On 25-03-2025 16:25, Steven Rostedt wrote:
On Tue, 25 Mar 2025 16:05:00 +0000
Douglas Raillard <[email protected]> wrote:

Yes, the dynamic API was exactly what I needed unfortunately. I'm porting the 
kernel module we have to Rust (using our own bindings as
we cannot mandate CONFIG_RUST=y). While I have some support for C code 
generation based on the Rust source, it is significantly more
convenient to simply use a dynamic API. In the current state of my code, 
defining an event is as simple as:

    let f = new_event! {
        lisa__myevent2,
        fields: {
                field1: u8,
                field3: &CStr,
                field2: u64,
        }
    }?;
// Emit the event
    f(1, c"hello", 2);
    f(3, c"world", 4);

So it's as non-confusing can be: the event name is stated plainly and the field 
names and types are mentioned once, with no repetition.
The result can simply be called to emit the event, and when dropped, the event 
is unregistered.

Interesting.



On top of that in ways unrelated to Rust:
1. We have some really high traffic event (PELT-related) that include some data 
that is not always needed (e.g. taskgroup name).
     We currently regularly hit memory size limitation on our test device 
(pixel 6), and using trace-cmd record instead of
     trace-cmd start is not always a good idea as this will have an effect on 
scheduling, disturbing the very thing we are trying
     to observe. Having the dynamic API means we could simply omit the fields 
in the event that we don't care about in a specific
     experiment via dynamic configuration.

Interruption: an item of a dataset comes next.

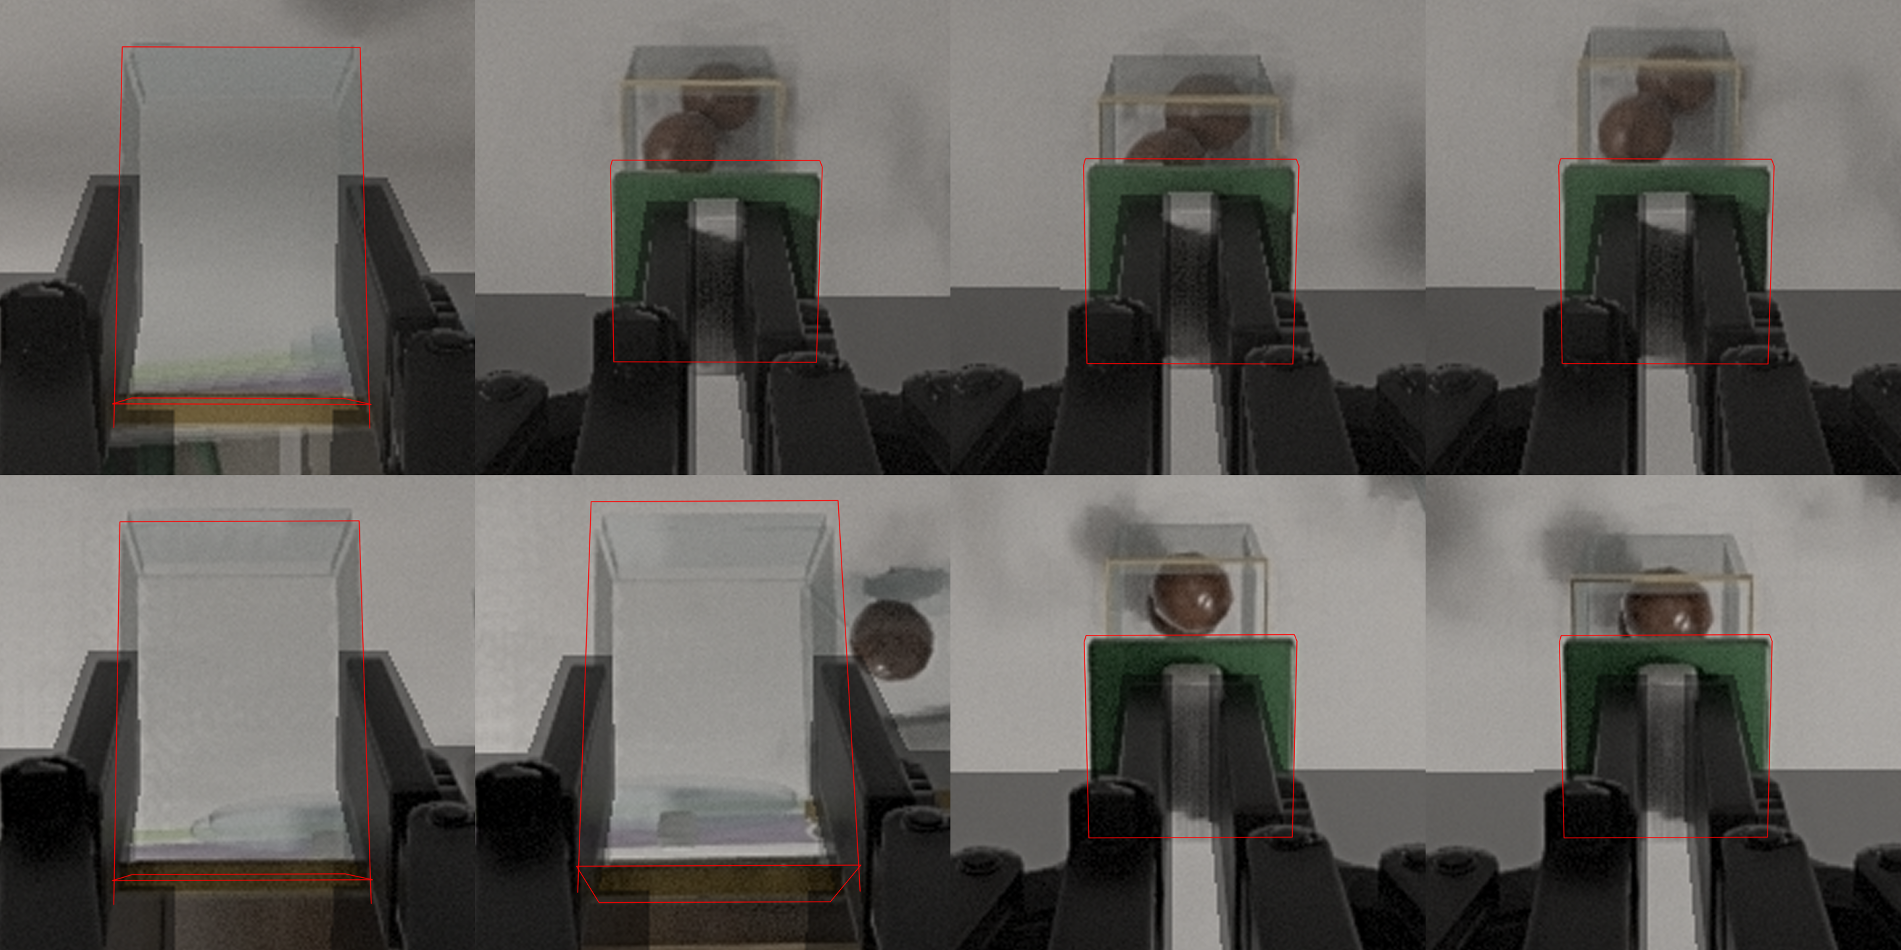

2. Some events may or may not be supported on the system based on some runtime 
condition. Currently, there is no great way for
     the module to feed back that info. No matter what, the event exists, even 
if the machinery that is supposed to emit it is
     disabled for whatever reason. If some user starts tracing the event "everything 
will work" and there will be no event in the
     trace. That may make the user think a condition did not trigger, whereas 
in fact the whole machinery was simply not operating.
     Being able to register or not the event dynamically solves that cleanly, 
as enabling the event will simply fail as it won't
     have been registered in the first place.

3. We will likely at some point relay events coming from some non-CPU part of 
the system into the ftrace buffer. If and when that
     happens, it would be ideal if that producer can simply declare the events 
it supports, and our module dynamically create the
     matching synthetic events. That would avoid any problem coming from 
mismatching source that would otherwise plague such setup.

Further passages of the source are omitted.